Part of our mission at Project Wildlife is to promote wildlife conservation by teaching children and adults about the beauty and value of our wildlife.
California's wildlife belongs to us all, and we want to encourage stewardship and appreciation of our native species and ecosystems. As the continuing loss of habitat brings wildlife in contact with people now more than ever before, it is imperative we communicate the importance of protecting natural spaces for wildlife and ways to better coexist.
To help achieve this goal, we travel throughout the county with our education animals, providing safe and fun wildlife encounters. In booth programs and presentations for schools, Scout troops, organizations and various private groups, we share the stories of these animals that cannot do so for themselves.
Meet our Animals Ambassadors
Boo came to Project Wildlife as a young owl who had been raised by the public. Due to being hand-raised, Boo is not afraid of people and as a result cannot survive in the wild. Boo lives in Ramona with his caregiver with whom he has formed a special bond. In addition to flying right to his caregiver's wrist for training sessions and outings, during breeding season Boo makes mating calls to his caregiver to let him know that he's his chosen mate!
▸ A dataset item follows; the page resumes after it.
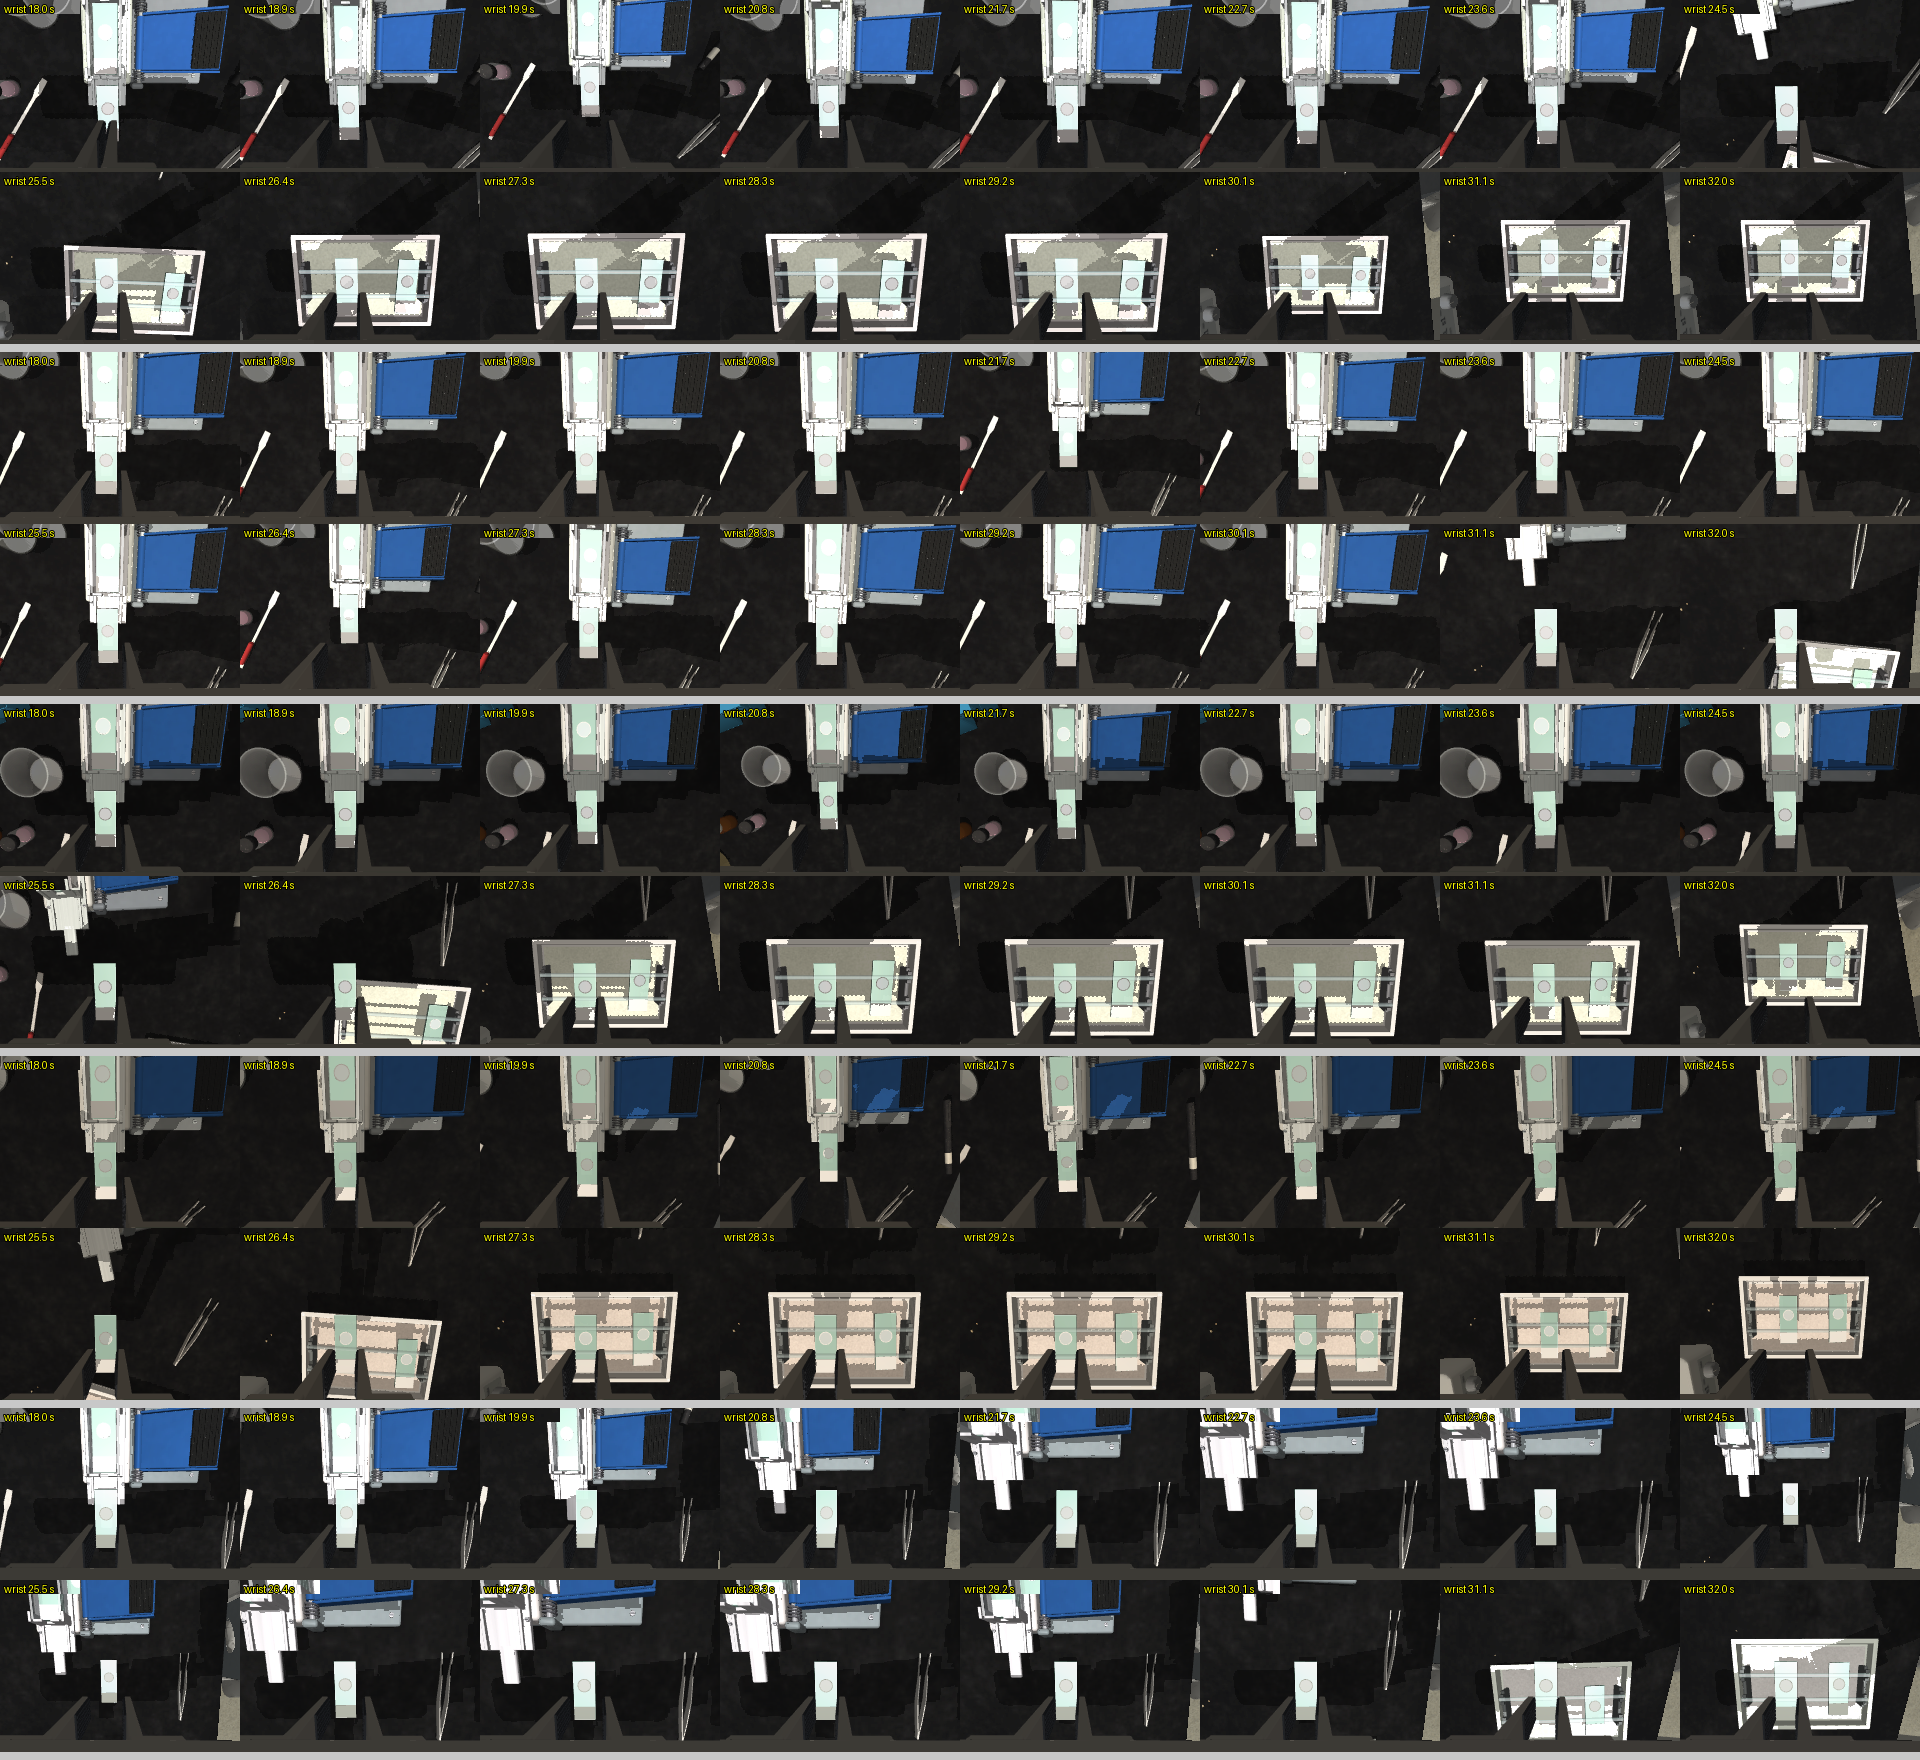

Casper the barn owl arrived at Project Wildlife in 2015 as a very sick young bird. It took six months to get him healthy and eating on his own. Unfortunately, due to his length of stay and how often he had to be hand-fed, he was too used to humans to be released into the wild.
Chuck is a western screech owl who came into Project Wildlife in 2018 with head trauma and a parasite infection. The parasites were treated but to prevent infection and pain, our vet staff removed his left eye. They noticed he had poor vision in his right eye and compromised hearing. With poor eyesight and hearing, he would not be successful in the wild. We believe his injuries may have been caused by a car strike, so Chuck now educates the public about safely driving at night and being aware of our nocturnal wildlife.
Kwa'Pai is a Red-shouldered Hawk who came to Project Wildlife as a hatchling in 2004. He was found on the ground underneath a nest, and it was soon discovered that he was blind in his right eye. With poor depth perception and the inability to see danger from one side, Kwa'Pai was unable to be released into the wild. Kwa'Pai's vocalizations and regal bearing inspired his name, which means "chief" in a dialect of the Kumeyaay people. He actually has a very calm personality and loves the showers he gets in his enclosure on hot days, holding out his wings to get soaking wet underneath.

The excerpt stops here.